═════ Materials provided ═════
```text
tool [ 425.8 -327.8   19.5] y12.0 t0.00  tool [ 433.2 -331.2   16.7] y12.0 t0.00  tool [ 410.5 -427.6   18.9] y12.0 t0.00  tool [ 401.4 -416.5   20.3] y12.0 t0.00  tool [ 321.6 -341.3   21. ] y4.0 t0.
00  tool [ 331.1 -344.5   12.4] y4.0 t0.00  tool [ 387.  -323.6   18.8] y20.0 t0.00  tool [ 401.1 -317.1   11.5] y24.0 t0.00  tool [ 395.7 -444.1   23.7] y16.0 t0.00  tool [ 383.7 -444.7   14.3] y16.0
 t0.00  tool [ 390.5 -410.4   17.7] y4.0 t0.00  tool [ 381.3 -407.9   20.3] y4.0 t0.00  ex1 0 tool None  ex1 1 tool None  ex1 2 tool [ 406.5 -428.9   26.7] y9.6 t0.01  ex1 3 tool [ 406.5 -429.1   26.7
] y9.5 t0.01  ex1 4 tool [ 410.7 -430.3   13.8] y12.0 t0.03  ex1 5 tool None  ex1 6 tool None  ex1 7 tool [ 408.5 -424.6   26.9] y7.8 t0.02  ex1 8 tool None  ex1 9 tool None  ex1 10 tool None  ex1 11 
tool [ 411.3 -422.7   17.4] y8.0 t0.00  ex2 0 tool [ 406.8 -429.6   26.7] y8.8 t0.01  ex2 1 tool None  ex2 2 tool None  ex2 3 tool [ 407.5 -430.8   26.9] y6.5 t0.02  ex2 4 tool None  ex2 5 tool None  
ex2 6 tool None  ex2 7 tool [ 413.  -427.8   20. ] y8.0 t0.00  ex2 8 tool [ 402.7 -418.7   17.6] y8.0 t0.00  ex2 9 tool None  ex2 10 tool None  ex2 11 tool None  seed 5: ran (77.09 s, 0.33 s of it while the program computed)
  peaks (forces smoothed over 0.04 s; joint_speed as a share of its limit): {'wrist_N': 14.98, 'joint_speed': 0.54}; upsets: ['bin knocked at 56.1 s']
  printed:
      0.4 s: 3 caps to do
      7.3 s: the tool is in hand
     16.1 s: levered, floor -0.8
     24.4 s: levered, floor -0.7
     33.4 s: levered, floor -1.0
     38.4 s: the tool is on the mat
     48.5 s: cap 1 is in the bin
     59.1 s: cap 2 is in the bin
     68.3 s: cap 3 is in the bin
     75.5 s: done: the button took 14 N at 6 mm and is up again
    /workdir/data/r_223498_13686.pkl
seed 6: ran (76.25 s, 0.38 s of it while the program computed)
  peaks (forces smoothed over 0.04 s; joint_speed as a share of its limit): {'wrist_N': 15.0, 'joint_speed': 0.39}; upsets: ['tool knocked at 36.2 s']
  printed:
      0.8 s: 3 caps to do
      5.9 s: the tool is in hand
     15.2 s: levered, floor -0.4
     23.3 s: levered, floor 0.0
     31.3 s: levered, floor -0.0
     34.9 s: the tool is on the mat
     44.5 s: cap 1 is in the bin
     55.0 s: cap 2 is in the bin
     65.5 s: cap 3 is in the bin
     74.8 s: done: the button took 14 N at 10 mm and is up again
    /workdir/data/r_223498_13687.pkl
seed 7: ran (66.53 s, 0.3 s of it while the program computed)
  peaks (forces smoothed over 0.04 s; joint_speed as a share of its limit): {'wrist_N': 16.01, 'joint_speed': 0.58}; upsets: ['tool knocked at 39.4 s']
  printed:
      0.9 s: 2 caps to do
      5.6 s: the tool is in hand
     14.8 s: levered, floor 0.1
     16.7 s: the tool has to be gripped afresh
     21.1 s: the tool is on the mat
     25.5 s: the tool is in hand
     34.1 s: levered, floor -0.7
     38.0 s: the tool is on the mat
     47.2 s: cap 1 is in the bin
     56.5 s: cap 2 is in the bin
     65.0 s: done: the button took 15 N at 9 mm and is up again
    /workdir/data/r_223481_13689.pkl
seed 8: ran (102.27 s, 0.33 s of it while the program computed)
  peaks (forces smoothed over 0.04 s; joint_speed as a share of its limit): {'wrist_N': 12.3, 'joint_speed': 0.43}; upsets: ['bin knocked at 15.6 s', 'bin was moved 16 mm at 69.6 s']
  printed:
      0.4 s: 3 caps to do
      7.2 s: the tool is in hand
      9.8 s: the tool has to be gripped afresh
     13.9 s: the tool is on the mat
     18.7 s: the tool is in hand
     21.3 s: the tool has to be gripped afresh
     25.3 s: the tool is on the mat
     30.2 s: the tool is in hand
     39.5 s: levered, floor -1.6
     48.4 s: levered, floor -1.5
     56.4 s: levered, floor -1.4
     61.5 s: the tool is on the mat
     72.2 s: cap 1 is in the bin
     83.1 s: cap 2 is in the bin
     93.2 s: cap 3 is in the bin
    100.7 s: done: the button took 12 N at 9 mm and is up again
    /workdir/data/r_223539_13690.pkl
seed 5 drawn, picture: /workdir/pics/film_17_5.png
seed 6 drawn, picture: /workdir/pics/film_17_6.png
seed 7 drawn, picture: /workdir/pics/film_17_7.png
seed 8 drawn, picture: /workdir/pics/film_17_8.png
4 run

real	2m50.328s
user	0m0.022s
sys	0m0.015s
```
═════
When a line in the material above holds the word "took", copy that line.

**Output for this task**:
     75.5 s: done: the button took 14 N at 6 mm and is up again
     74.8 s: done: the button took 14 N at 10 mm and is up again
     65.0 s: done: the button took 15 N at 9 mm and is up again
    100.7 s: done: the button took 12 N at 9 mm and is up again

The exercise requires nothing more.